Ивану Петровичу, от природы романтичному и возвышенному, женщина всегда представлялась загадкой. История с Акулиной разбудила в нем молодую и здоровую чувственность, которая теперь не давала одинокому Ивану Петровичу ни минуты покоя. Под утро особенно. Под утро – как раз когда начинался завораживающий душу колокольный звон – в Иване Петровиче просыпался прямо-таки зверь. И выл, и ревел, и когтями рвал плоть. Под утро маячило перед глазами растение, что ли, пушистый цветок, с которого он обрывал лепестки, и мял его, и прижимал к пересохшим губам своим, чувствовал сладость и тут же какую-то терпкость во рту и удушье. Потом он стонал, потом опоминался и, радуясь, что он один, и букашка, – случись запозти ей к нему на постелю, – и та никогда его стыд не узнает, скорей звал Федорку охрипшим баском, прося принести ему свежей водицы. И лучше холодной. Со льдом, из колодца. (Колодцев в Москве уже не было, впрочем. Везде процветал неуемный прогресс.)
Мещерский, старинный приятель Ивана Петровича по детству и отрочеству, давно перебравшийся в Москву и теперь опекавший только что приехавшего новичка, взял на себя труд ознакомить «румяную деревенщину», как он про себя окрестил нашего героя, со всеми соблазнами шумной столицы. Иван Петрович Мещерского слушался, а от комментариев по врожденной стыдливости старался удерживаться.

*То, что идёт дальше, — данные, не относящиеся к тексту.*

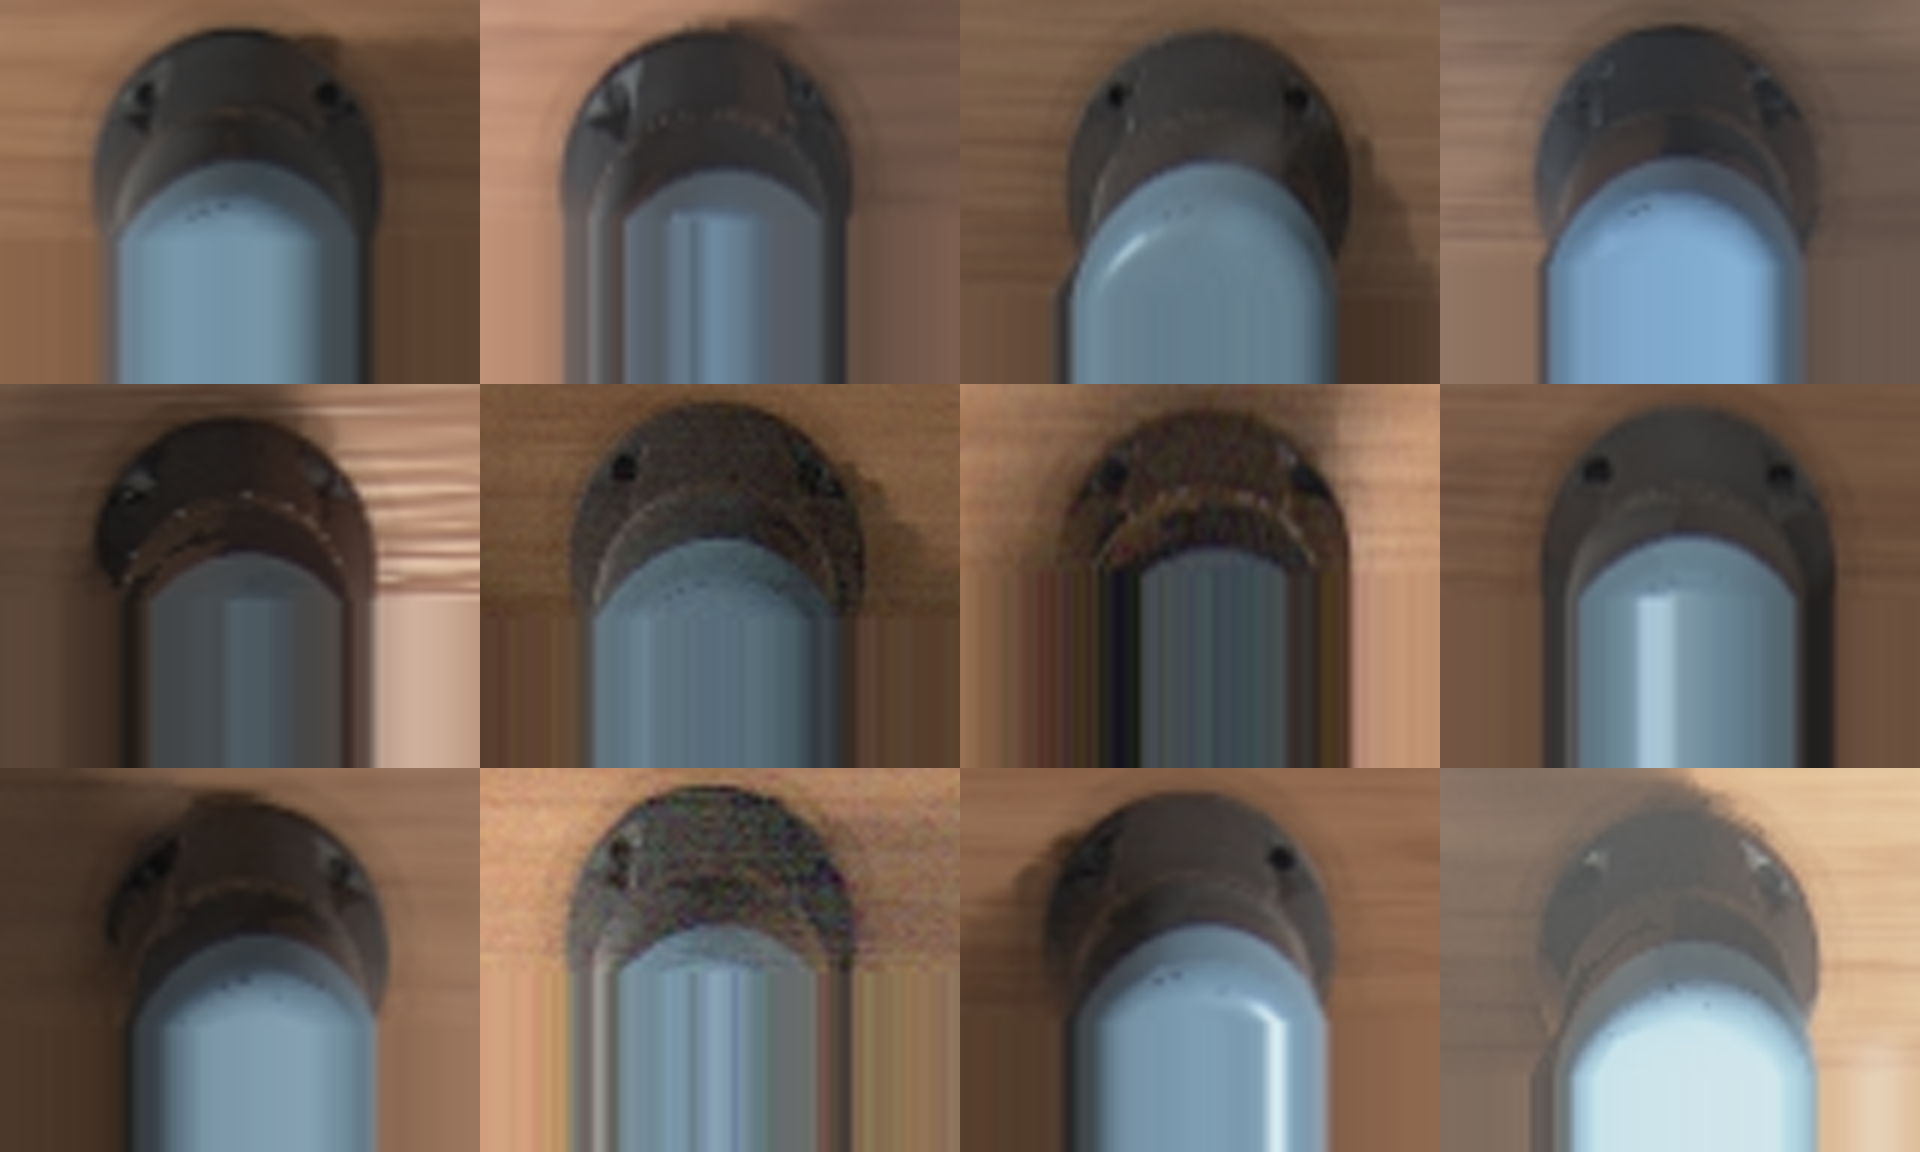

Получив солидную долю отцовского наследства, молодой, высокий, с немного бульдожьим лицом, Ипполит Мещерский зажил на широкую ногу, хотя немедленно влез в долги, ибо даже и значительных отцовских денег не хватило. Скромный Иван Петрович так и ахнул, когда приятель пригласил его осмотреть кабинет, в котором находились диковинные и ни разу не виденные Иваном Петровичем предметы. Во-первых, оказалось, что лентяй и бездельник Мещерский весьма интересуется познанием мира и пристальным взглядом следит за Вселенной. Иначе к чему ему были и глобус, и микроскоп с застывшей под ним невесомою бабочкой, напомнившей Ивану Петровичу вольное деревенское житье, и многочисленные зрительные трубы, и инструменты для рисования с натуры? Видать, изменился он с детства и отрочества, когда только бил колотушкою кошек и все норовил ущипнуть (да покрепче!) задастую Дуньку, служившую в комнатах. Теперь, кроме сразу бросавшейся в глаза образованности, Мещерский поразил Ивана Петровича особым вниманием к своей внешности: отрастивши, например, густые, шелковистые усы, он следил за формой их с тем же трепетом, с которым какая-нибудь засидевшаяся девица следит за появлением прыщиков на своей переносице, и так же, как эта девица, приходил почти в отчаянье, если оказывалось, что надетые им на ночь специальные современные приспособления – «наусники» – соскочили, и тут же усы, очутившись на воле, утратили строгую нужную форму. При всех этих новшествах Мещерский характером своим не слишком изменился, любил удовольствия жизни и пуще всего любил женщин, что, в общем, понятно и даже простительно.